Absolutely. I’ve met Jews, who’ve despised the Tories for what they’ve done to the Health Service because they’ve, or their parents, have worked in it.

He also gives more news that you won’t find in the lamestream media. Apparently here are two new initiatives by British Jewish young people to tackle the Tories. One is Vashti Media, which states that it is a ‘microphone for the Jewish Left’, and another is ‘Jews Against Boris’.

He also discusses a talk the group were given by a Polish socialist and anti-fascist, who talked about the current political situation in his country and the mobilisation of anti-Fascists to combat the recent nationalist marches through Warsaw. His article concludes by commenting on the way the Fascist and Nationalist right in Poland and eastern Europe are being supported by right-wing forces across the continent, including Britain’s Tories.

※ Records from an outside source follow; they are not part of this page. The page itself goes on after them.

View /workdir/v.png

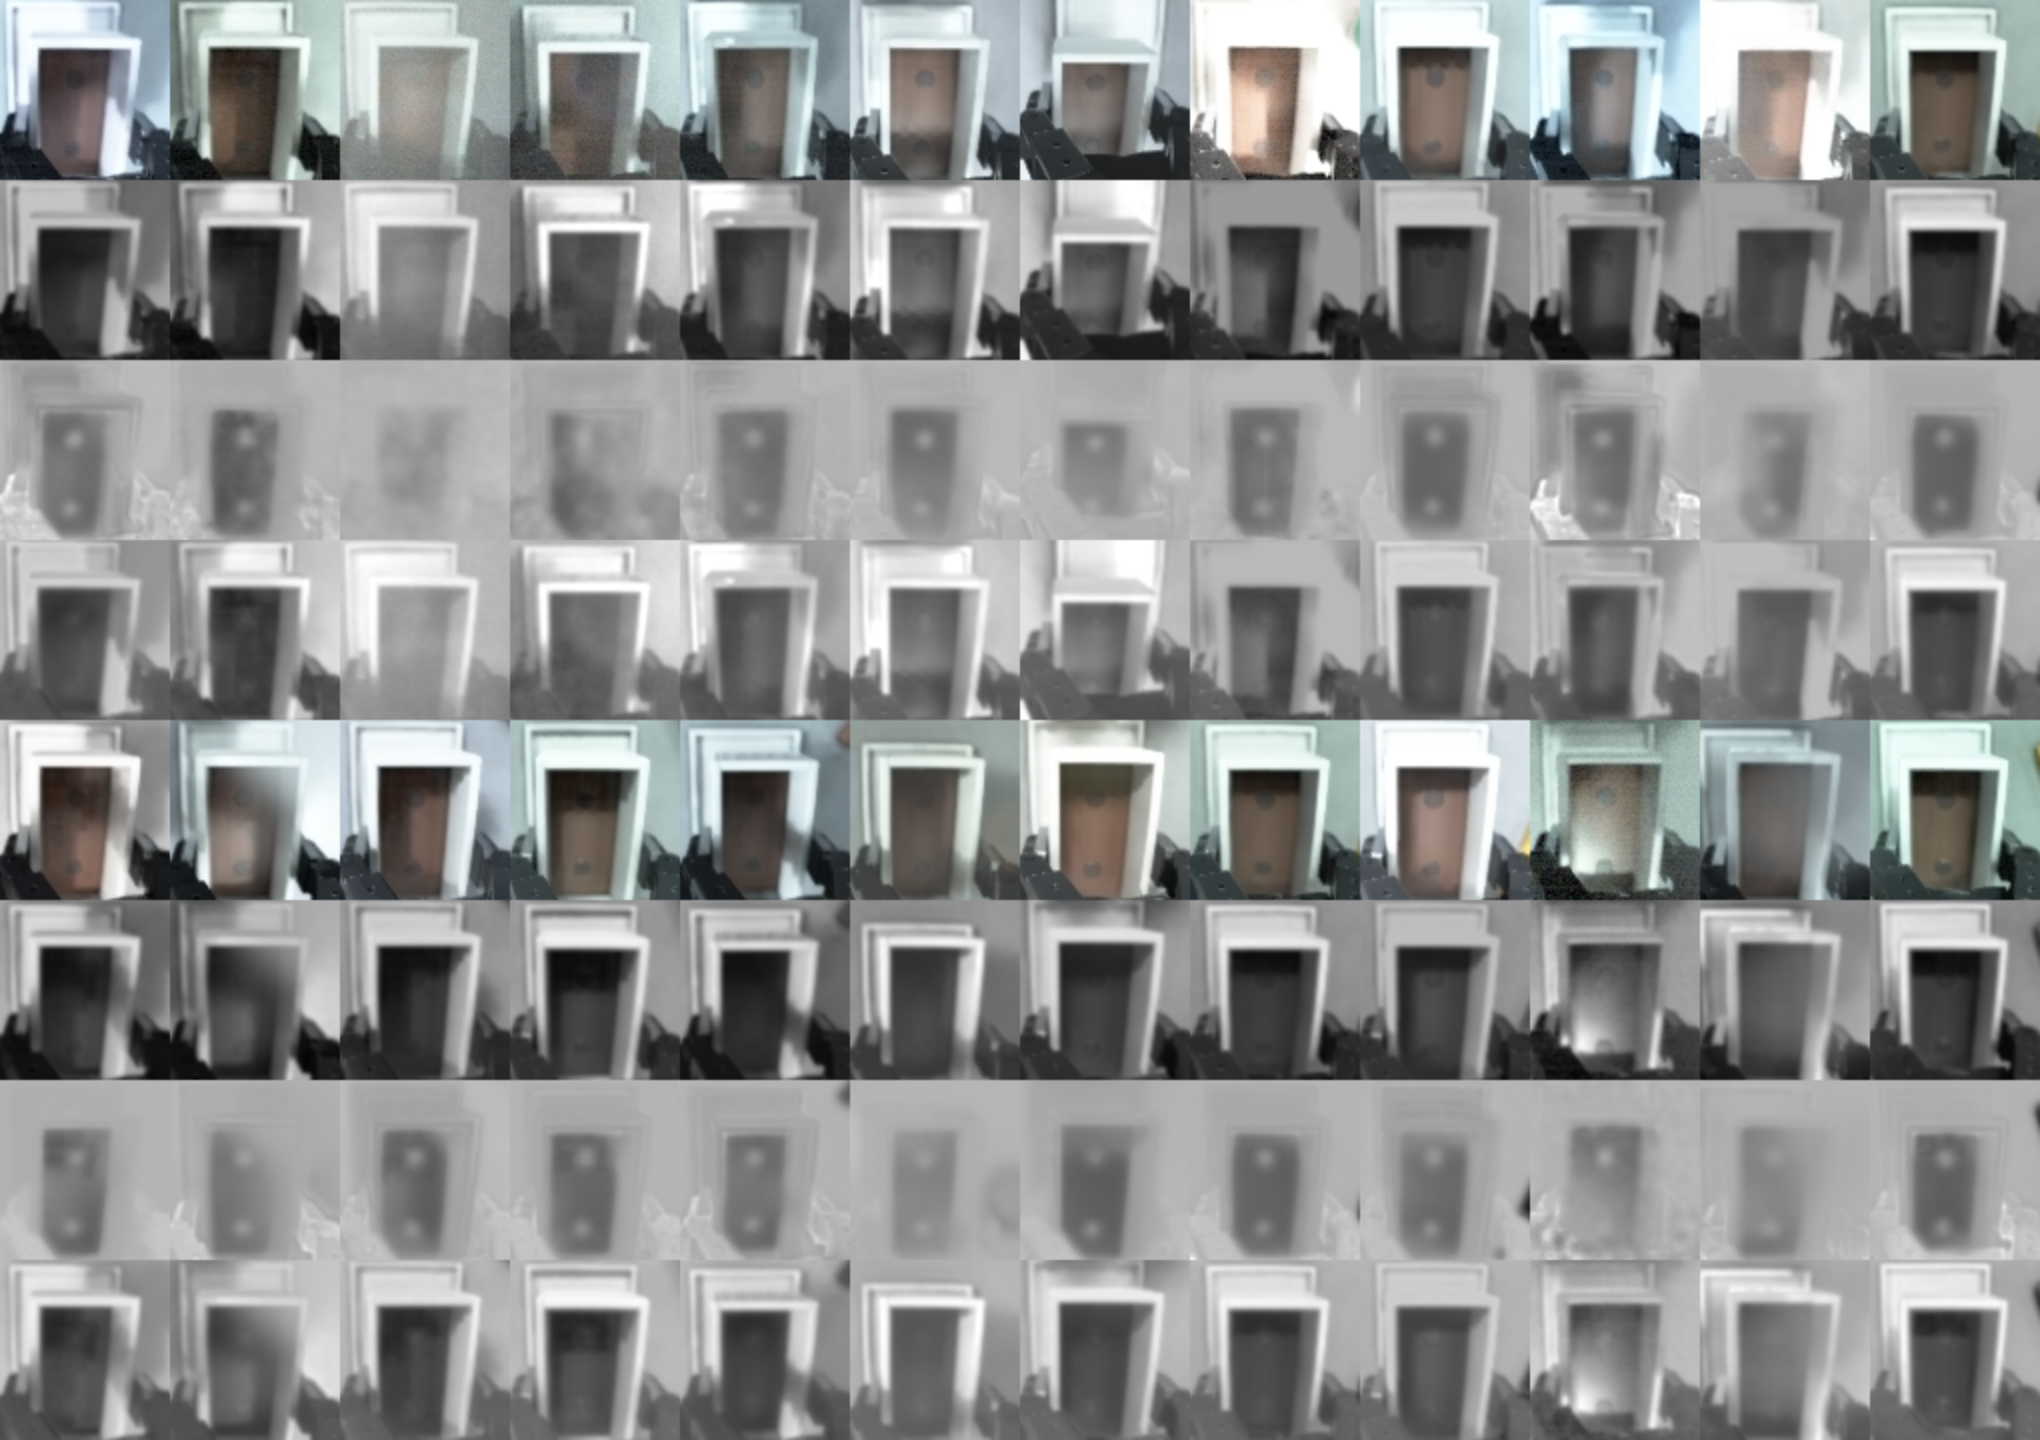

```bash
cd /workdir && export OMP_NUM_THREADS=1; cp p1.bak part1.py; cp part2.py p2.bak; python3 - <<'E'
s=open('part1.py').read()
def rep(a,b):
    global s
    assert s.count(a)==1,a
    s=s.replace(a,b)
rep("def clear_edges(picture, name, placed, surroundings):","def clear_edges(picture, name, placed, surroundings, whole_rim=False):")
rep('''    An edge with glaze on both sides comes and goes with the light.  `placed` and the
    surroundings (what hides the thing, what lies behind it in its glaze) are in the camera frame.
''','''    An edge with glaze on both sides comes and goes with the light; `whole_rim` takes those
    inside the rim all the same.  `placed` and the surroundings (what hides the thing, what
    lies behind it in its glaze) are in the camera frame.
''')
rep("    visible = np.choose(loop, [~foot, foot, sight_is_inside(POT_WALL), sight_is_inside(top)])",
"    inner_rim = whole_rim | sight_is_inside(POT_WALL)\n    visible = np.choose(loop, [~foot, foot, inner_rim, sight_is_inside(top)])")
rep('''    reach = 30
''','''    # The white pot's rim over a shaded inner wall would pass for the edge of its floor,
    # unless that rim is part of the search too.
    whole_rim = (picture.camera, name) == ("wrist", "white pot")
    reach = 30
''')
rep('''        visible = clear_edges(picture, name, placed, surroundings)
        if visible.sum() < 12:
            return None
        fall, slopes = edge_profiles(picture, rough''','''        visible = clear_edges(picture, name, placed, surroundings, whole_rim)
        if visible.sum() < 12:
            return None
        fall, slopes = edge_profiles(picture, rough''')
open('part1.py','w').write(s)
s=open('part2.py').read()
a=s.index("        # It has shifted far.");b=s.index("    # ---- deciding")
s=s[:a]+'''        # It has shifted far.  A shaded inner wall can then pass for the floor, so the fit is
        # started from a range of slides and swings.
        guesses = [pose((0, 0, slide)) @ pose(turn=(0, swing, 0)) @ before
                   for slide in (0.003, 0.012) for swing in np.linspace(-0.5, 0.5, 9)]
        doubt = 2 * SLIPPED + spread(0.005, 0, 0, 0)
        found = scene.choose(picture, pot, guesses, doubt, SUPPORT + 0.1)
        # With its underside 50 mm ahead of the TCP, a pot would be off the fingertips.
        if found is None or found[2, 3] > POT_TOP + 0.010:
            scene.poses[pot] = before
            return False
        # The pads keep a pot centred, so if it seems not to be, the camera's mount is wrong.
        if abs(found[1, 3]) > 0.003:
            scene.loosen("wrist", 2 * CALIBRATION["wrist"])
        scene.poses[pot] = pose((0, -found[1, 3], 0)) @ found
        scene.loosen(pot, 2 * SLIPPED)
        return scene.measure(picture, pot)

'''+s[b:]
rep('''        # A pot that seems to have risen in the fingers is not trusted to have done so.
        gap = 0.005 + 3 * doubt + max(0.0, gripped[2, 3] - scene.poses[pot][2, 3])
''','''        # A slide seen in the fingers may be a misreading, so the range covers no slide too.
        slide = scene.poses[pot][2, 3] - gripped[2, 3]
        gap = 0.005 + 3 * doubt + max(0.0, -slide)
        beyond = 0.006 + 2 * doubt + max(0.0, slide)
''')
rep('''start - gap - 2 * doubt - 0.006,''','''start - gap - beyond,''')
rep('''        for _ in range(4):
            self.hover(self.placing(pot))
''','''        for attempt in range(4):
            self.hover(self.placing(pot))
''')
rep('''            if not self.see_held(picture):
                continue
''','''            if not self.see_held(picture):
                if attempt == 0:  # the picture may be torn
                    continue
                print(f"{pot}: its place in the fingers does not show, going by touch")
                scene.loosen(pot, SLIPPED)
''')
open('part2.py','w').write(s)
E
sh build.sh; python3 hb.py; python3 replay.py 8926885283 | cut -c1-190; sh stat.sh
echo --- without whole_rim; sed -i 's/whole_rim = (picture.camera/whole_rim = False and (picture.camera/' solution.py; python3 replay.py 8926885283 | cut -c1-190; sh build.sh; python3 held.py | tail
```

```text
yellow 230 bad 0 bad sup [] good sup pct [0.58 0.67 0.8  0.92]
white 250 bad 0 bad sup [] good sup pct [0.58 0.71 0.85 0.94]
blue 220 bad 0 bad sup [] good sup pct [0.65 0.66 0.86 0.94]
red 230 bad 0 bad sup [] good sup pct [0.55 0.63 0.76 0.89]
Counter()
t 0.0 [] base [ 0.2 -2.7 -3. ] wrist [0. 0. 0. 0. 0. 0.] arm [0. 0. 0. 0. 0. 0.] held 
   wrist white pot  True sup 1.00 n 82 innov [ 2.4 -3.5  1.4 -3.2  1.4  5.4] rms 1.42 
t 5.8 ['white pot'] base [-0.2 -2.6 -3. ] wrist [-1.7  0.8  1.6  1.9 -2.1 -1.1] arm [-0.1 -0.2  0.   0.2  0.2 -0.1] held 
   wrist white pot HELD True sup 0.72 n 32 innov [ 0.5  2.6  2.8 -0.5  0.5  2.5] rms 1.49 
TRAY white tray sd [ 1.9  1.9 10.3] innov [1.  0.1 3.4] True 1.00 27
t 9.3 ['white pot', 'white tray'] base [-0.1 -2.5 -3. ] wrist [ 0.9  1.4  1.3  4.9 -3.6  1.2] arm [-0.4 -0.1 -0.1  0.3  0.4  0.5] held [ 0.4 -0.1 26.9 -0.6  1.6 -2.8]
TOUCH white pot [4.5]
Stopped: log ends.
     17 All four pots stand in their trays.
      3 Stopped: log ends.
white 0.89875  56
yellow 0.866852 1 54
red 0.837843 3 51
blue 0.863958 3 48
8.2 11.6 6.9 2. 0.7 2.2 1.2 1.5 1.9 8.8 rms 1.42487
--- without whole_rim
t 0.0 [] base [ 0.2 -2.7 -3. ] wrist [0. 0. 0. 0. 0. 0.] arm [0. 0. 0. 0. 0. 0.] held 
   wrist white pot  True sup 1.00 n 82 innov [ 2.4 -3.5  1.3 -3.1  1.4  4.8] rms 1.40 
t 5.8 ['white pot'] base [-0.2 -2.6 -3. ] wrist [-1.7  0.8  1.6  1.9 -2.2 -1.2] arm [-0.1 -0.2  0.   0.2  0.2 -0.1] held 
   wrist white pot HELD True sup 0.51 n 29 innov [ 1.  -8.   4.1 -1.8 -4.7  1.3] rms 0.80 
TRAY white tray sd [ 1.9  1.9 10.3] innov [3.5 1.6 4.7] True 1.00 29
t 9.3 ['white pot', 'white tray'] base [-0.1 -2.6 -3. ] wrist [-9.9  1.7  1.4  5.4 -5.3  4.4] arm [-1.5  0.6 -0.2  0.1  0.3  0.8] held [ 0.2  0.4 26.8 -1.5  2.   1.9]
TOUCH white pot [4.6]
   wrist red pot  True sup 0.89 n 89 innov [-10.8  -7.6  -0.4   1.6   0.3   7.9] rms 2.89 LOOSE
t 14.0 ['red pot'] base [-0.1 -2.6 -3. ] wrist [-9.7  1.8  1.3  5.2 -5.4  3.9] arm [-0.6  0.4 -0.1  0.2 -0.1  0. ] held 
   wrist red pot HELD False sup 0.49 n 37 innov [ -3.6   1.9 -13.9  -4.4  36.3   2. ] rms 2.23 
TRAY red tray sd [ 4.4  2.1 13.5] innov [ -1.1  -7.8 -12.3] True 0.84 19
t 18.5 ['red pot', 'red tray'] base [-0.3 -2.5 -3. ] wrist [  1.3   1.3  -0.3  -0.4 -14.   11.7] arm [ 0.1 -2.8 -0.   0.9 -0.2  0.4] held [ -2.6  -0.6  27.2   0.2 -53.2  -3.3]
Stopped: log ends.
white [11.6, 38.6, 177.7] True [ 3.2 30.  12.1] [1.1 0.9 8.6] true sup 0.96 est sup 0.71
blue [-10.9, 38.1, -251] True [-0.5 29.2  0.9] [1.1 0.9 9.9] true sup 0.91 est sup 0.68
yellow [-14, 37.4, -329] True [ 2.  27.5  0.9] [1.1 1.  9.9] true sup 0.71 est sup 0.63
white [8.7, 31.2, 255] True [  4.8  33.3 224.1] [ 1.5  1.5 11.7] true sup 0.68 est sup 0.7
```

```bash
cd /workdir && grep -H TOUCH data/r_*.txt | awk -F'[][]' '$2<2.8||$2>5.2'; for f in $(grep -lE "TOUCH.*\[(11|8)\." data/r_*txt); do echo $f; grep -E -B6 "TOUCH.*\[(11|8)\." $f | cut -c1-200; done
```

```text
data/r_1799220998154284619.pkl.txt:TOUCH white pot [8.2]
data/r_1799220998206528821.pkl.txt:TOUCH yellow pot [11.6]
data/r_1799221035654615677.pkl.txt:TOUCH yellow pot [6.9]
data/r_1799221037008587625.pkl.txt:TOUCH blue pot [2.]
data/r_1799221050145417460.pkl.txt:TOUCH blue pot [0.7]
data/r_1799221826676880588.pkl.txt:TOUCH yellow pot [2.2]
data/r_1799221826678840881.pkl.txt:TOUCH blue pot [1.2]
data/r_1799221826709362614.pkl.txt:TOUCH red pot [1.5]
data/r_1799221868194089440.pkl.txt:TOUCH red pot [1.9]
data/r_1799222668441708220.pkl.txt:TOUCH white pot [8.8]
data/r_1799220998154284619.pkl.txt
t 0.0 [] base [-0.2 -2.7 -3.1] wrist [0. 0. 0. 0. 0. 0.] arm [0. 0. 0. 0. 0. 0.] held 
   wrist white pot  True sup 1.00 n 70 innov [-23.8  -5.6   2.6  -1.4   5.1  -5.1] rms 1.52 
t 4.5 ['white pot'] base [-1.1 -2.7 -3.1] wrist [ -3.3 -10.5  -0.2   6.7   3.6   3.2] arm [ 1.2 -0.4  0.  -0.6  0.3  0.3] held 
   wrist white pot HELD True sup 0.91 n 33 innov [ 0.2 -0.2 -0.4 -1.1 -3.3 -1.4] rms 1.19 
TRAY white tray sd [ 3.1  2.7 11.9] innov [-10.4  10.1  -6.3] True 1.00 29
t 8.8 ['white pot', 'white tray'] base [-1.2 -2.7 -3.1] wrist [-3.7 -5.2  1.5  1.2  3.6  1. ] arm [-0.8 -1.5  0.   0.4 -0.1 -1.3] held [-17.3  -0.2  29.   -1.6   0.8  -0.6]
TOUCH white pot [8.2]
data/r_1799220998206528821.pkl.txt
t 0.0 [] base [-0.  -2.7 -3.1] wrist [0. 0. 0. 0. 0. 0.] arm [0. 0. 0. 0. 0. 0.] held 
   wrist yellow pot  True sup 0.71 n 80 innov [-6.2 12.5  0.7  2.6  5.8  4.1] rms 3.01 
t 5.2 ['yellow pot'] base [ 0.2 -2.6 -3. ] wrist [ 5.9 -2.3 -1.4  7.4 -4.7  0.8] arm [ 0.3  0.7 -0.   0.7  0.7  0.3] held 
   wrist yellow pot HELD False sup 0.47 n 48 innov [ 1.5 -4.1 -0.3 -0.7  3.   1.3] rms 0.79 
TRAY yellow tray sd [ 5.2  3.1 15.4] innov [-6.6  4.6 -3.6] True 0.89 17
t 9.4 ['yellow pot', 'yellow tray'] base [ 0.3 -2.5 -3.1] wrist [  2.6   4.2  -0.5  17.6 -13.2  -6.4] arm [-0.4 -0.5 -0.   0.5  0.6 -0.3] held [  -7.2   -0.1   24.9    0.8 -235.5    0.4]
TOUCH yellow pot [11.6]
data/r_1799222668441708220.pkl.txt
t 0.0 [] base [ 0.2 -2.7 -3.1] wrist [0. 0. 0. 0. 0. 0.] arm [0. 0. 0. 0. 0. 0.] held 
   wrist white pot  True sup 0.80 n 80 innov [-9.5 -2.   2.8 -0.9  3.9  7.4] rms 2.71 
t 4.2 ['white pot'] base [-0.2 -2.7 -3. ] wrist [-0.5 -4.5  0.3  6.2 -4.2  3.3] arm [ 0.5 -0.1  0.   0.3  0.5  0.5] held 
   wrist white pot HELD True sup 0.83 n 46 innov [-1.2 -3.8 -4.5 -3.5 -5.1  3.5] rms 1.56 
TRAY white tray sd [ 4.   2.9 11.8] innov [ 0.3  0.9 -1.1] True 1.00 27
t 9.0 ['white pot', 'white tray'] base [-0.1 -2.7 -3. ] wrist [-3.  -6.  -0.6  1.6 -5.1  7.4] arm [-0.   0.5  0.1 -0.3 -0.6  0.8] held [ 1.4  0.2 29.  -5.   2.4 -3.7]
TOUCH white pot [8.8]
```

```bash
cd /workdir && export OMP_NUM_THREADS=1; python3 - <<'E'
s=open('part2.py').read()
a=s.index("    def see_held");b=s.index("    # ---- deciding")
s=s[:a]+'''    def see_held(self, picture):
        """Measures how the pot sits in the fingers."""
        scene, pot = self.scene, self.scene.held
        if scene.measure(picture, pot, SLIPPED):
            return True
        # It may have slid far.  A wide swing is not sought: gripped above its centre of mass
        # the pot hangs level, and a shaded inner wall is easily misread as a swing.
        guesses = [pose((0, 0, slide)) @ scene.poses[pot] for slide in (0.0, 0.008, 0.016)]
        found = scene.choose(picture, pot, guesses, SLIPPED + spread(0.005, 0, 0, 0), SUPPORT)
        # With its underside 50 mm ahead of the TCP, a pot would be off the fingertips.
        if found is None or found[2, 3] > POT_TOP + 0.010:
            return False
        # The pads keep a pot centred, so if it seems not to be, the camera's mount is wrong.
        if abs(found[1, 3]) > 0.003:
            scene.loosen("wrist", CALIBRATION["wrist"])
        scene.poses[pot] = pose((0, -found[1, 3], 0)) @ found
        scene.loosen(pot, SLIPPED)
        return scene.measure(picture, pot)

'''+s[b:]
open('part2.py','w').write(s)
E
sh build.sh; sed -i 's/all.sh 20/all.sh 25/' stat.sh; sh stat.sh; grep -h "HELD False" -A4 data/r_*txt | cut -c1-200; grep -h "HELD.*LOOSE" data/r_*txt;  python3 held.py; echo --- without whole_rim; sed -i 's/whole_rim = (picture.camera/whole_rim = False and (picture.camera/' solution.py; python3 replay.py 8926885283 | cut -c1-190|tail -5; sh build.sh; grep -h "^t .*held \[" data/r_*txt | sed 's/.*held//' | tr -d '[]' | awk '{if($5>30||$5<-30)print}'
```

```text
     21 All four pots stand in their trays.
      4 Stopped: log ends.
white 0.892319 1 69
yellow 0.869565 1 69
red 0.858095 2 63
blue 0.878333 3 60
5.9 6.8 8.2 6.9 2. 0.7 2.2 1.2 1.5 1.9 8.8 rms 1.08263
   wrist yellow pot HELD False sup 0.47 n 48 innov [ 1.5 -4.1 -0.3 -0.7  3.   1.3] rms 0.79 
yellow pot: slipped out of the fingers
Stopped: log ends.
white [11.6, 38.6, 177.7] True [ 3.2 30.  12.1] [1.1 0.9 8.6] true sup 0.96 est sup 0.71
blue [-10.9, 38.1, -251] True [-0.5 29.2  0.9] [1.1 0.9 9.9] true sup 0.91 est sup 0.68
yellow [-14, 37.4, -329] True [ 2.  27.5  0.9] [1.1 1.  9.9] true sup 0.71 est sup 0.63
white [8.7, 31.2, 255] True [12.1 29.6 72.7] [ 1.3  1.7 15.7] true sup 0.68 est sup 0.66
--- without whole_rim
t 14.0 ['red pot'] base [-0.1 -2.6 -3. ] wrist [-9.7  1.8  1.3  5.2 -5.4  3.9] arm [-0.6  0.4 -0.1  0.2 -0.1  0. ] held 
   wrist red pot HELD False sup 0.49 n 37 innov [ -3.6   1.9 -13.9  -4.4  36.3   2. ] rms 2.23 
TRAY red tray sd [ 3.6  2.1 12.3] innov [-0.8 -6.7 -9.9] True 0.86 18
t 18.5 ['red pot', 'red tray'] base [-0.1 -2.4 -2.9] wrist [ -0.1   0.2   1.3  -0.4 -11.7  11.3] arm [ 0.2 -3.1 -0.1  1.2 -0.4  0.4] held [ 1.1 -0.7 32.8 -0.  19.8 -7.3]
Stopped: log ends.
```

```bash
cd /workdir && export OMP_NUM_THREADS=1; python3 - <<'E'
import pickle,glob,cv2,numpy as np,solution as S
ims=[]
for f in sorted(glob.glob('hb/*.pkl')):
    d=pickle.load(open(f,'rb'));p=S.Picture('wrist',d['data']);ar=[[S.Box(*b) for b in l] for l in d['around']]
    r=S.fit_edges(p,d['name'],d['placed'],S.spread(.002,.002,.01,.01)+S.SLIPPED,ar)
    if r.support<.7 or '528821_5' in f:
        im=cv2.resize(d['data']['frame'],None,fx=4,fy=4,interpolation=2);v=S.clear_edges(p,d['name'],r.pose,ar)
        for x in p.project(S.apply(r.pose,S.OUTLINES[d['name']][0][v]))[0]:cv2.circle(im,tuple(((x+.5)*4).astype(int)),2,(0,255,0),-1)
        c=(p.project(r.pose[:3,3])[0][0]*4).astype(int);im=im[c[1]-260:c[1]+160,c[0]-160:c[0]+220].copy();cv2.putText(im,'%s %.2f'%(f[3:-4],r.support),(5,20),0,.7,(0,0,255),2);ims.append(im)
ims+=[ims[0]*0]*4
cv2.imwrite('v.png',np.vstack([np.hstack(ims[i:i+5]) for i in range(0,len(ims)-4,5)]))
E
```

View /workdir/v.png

As we sat in a cab driving to the airport on Monday, we passed a wall graffitied with a crossed out Star of David in a circle. The populist right and far right in Poland, and other countries central and eastern Europe, have been drawing support from right wingers in Western Europe including Britain’s Tory Party. Those elements in Britain that are leading the false charge against Jeremy Corbyn, as if he were some sort of threat to Jews in Britain, need to stop playing dangerous factional political games and face up to where the threats are really coming from.

https://rebellion602.wordpress.com/2019/11/06/whos-afraid-of-jeremy-corbyn/

As Rosenberg and other, genuine anti-Fascist activists both Jewish and gentile have made clear, Jeremy Corbyn is not an anti-Semite. Since he’s been leader of the Labour party, the level of anti-Semitism has been at the lowest its ever been for years. Anti-Semitism, like racism generally, is always strongest on the right. And that means the very same Tories, who are trying to smear Corbyn as a Jew-hater.